Brendan und Bob, die sich seinerzeit ihre gegenseitige Schwärmerei nicht eingestehen wollten, treffen sich fünf Jahre später auf der Hochzeit eines früheren Kommilitonen. Inzwischen haben beide ihr Coming Out bewältigt, doch ihre Liebe füreinander entpuppt sich als keineswegs erledigt. Ein heilloses Chaos aus Heimlichkeiten, verräterischen Knutschflecken und allgemeiner Hysterie bildet den nicht gerade besinnlichen Hintergrund für verspätete, aber nicht aussichtslose Liebesgeständnisse. „Ja, ich will... naja, vielleicht“ – den ein oder anderen Zweifel an ihren Angebeteten hegen im Verlauf der mehrtägigen Feierlichkeiten fast alle Beteiligten, ob homo oder hetero.
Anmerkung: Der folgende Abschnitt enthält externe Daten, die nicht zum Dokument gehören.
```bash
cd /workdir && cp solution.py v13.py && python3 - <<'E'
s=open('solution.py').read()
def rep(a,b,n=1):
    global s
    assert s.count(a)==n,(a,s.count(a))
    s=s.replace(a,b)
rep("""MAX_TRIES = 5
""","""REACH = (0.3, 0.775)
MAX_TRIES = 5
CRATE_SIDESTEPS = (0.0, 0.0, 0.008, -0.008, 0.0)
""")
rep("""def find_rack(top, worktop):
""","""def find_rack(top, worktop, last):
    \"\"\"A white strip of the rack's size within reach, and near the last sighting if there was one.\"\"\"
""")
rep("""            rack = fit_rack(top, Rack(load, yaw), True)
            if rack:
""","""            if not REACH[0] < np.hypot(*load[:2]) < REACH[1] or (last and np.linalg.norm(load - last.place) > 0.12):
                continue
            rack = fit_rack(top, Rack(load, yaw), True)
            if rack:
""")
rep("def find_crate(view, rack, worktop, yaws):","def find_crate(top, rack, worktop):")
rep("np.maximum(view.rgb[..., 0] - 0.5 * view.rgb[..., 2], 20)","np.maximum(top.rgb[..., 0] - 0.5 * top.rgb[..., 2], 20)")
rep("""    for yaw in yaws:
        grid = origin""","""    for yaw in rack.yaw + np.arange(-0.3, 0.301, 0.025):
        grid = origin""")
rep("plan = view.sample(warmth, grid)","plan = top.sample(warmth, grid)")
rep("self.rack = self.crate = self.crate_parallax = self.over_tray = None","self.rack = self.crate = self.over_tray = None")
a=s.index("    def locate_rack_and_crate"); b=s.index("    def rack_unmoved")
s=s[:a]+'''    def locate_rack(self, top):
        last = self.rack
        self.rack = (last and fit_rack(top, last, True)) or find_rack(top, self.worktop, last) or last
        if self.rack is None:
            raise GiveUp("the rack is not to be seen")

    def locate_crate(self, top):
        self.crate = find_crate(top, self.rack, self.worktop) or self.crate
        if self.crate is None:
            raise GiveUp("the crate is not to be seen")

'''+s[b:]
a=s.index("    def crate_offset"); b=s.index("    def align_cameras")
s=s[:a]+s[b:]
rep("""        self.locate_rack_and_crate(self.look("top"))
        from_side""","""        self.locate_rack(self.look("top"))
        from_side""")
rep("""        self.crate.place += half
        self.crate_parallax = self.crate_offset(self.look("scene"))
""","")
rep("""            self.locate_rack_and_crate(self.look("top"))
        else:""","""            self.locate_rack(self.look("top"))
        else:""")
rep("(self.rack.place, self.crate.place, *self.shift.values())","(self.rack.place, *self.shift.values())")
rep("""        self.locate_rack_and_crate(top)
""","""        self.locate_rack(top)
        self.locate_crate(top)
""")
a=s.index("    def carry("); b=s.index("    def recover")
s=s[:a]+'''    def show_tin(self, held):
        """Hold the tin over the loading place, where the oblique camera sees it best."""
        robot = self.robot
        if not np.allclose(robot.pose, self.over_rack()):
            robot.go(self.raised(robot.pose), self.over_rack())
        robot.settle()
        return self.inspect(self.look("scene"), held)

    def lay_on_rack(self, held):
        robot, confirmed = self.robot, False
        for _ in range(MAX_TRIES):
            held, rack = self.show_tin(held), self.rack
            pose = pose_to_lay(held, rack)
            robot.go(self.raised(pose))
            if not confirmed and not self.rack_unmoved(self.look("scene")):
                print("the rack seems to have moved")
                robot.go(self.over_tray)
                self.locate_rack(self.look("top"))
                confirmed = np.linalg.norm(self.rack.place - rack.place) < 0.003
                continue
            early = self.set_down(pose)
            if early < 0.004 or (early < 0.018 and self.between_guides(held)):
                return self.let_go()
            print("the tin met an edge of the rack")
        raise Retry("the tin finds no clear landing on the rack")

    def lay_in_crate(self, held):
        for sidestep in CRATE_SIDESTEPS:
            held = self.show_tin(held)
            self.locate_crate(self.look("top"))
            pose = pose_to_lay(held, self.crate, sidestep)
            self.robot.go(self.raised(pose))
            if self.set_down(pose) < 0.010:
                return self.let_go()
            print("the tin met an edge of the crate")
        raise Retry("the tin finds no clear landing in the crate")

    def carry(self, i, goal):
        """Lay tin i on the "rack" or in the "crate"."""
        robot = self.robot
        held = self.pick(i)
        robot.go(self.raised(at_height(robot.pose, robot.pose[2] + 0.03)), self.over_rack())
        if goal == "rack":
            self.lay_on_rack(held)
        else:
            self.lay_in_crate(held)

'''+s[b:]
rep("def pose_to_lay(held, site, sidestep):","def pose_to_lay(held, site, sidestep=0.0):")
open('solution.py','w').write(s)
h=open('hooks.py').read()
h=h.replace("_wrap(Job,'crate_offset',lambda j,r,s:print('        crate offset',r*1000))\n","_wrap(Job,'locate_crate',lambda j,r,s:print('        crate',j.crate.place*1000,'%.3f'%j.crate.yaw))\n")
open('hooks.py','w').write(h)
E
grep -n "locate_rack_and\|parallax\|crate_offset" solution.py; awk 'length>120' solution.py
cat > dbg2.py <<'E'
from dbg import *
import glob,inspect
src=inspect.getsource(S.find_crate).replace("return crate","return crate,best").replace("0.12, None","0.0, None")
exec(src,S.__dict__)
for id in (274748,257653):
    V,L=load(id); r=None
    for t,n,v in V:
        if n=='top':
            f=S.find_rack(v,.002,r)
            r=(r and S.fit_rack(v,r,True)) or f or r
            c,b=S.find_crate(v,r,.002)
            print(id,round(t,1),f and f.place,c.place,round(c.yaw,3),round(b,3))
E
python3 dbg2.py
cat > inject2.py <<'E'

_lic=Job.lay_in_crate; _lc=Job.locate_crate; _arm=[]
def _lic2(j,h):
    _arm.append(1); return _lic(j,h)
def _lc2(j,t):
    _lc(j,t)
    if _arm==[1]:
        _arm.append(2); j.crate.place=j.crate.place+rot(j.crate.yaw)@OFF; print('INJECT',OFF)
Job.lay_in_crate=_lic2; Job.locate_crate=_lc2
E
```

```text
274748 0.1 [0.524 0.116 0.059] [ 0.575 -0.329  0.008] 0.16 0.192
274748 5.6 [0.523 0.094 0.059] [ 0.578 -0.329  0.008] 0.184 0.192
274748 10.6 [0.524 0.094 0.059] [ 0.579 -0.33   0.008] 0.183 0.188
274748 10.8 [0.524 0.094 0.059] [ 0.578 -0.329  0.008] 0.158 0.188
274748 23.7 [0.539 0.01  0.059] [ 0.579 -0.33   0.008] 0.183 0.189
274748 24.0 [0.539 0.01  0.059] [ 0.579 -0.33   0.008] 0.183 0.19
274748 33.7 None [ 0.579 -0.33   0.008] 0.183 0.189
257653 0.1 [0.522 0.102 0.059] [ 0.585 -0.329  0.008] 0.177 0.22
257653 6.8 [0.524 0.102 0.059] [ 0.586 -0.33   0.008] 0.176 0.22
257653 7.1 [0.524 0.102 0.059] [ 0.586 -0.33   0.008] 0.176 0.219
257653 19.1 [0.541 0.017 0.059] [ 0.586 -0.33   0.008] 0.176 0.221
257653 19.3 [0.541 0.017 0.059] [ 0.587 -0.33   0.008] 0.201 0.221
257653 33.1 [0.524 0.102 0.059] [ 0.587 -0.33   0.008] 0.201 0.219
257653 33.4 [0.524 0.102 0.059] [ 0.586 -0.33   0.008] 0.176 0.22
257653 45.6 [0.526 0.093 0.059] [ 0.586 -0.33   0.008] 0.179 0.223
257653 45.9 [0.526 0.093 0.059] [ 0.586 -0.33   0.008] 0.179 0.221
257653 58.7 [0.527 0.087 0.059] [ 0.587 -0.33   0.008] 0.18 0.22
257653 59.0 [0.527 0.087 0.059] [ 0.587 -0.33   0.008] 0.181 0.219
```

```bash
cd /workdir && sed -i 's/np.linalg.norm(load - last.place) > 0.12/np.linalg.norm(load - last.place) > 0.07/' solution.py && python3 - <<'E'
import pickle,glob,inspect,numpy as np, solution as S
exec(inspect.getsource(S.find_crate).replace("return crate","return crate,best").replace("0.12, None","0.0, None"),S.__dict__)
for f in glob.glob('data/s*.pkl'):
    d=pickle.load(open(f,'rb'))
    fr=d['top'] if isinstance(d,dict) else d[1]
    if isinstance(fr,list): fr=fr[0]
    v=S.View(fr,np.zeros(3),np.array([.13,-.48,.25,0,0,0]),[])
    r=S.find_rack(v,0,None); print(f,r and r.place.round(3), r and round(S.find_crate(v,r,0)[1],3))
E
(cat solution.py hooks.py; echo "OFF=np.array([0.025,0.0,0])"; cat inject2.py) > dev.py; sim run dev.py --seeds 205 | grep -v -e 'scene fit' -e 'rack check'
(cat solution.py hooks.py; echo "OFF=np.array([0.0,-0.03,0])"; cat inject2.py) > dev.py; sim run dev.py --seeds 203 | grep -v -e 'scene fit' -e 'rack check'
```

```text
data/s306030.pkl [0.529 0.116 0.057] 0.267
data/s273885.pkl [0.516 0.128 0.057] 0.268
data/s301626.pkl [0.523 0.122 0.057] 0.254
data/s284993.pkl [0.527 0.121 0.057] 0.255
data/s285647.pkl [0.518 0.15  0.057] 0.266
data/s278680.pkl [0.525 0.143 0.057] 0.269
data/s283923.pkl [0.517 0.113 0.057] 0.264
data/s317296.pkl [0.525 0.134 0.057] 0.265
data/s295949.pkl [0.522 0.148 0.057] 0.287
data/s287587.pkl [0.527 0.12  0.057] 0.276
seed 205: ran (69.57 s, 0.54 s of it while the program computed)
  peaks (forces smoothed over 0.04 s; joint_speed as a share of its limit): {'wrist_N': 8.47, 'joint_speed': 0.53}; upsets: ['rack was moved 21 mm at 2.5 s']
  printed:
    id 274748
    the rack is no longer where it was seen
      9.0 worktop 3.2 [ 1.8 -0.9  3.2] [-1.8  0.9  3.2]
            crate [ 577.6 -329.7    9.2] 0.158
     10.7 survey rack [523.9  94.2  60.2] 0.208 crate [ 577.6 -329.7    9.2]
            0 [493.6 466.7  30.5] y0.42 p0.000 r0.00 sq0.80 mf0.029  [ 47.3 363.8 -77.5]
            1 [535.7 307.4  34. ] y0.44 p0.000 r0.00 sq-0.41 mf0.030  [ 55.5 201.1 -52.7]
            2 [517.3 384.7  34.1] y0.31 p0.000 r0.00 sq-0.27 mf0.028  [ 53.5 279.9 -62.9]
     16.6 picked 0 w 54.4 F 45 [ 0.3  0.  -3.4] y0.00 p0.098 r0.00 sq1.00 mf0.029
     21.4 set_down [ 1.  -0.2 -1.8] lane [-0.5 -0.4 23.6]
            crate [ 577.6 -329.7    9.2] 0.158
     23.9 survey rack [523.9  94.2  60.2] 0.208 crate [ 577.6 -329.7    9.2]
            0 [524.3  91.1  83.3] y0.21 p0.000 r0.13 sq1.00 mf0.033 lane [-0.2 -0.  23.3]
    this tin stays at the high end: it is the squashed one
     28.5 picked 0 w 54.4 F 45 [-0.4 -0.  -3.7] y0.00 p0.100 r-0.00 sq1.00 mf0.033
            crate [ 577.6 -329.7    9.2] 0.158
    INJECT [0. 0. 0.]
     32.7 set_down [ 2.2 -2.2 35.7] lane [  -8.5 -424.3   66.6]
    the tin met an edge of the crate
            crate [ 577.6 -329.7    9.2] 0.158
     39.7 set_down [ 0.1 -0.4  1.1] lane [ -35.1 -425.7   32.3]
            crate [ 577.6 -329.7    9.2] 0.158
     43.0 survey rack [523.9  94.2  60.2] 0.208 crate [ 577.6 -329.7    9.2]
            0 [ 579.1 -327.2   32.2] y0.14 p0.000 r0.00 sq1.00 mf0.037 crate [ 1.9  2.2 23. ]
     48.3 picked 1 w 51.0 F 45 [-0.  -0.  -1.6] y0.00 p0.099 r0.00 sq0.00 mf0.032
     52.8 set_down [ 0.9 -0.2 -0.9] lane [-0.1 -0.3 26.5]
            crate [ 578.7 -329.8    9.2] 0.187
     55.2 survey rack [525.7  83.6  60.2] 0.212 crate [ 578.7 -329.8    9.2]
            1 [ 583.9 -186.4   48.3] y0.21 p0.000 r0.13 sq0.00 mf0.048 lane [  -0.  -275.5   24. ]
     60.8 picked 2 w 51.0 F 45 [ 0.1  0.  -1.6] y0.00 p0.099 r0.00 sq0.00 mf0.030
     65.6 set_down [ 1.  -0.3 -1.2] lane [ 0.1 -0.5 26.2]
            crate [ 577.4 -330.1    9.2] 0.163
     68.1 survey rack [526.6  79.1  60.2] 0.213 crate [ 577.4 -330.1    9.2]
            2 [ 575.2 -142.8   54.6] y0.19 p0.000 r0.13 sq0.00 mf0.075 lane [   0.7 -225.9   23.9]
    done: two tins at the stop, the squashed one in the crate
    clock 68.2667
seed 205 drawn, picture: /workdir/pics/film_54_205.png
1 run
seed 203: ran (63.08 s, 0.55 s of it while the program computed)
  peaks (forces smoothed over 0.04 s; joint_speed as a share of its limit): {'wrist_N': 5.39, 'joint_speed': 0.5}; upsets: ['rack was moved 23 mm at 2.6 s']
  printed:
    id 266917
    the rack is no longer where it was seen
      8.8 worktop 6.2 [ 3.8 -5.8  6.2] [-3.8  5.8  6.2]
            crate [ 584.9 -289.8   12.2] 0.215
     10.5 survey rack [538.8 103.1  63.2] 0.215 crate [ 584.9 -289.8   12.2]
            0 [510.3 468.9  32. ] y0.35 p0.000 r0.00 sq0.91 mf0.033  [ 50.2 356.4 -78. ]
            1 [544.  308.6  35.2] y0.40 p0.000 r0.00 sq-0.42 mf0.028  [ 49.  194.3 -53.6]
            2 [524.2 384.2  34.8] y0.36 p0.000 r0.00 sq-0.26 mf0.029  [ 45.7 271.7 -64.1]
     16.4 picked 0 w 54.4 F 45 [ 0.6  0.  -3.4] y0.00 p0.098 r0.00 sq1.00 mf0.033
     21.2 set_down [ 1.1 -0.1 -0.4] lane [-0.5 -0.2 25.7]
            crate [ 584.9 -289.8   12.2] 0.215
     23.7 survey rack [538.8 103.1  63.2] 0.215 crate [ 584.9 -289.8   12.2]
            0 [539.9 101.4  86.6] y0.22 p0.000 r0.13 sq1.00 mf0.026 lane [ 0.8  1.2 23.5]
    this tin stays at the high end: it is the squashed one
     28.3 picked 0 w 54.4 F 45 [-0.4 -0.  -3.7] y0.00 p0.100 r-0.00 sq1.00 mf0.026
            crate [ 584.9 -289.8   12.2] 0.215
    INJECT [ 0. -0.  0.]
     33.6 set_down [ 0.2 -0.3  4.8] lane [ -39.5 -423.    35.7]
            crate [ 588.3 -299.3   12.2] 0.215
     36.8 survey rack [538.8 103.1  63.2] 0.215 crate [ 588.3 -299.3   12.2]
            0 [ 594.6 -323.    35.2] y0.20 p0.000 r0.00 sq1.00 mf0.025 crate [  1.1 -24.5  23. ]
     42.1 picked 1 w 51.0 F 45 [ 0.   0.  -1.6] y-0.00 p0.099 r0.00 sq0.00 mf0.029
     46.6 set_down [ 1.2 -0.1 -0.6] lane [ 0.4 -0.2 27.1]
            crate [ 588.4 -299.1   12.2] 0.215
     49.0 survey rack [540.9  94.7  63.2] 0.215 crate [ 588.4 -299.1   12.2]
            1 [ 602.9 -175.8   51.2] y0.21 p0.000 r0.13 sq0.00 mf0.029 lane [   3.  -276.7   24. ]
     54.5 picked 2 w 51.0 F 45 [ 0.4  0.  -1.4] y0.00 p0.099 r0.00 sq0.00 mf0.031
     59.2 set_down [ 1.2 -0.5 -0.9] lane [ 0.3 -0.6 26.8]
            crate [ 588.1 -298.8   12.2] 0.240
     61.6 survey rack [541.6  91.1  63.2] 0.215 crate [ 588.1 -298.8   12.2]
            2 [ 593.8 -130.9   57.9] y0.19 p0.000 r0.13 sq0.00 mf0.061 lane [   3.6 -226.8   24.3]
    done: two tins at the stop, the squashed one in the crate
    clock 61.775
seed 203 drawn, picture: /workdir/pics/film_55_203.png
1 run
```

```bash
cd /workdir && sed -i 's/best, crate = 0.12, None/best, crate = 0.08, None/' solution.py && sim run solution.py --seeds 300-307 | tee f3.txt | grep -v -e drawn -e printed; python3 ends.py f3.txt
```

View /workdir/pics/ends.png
Zwar werden einige Karten neu gemischt, doch letztlich winkt das Happy End.

Regisseur Brian Sloan hat in seinem ersten Spielfilm eine klassische “Screwball”-Komödie geschaffen, in der unter anderem Alexis Arquette wieder einmal als einer der wohl besten schwulen amerikanischen Darsteller brilliert.

 

A Screwball comedy with a modern twist; instead of Kate Hepburn and Cary Grant, it’s Cary Grant and Jimmy Stewart. Two college roommates (victims of mutually unrequited love) meet up five years graduation at their housemate’s wedding. With the introduction of a hunky soap star, the sparks - sexual and verbal, start to fly as the ex-roommates try to navigate their new romance.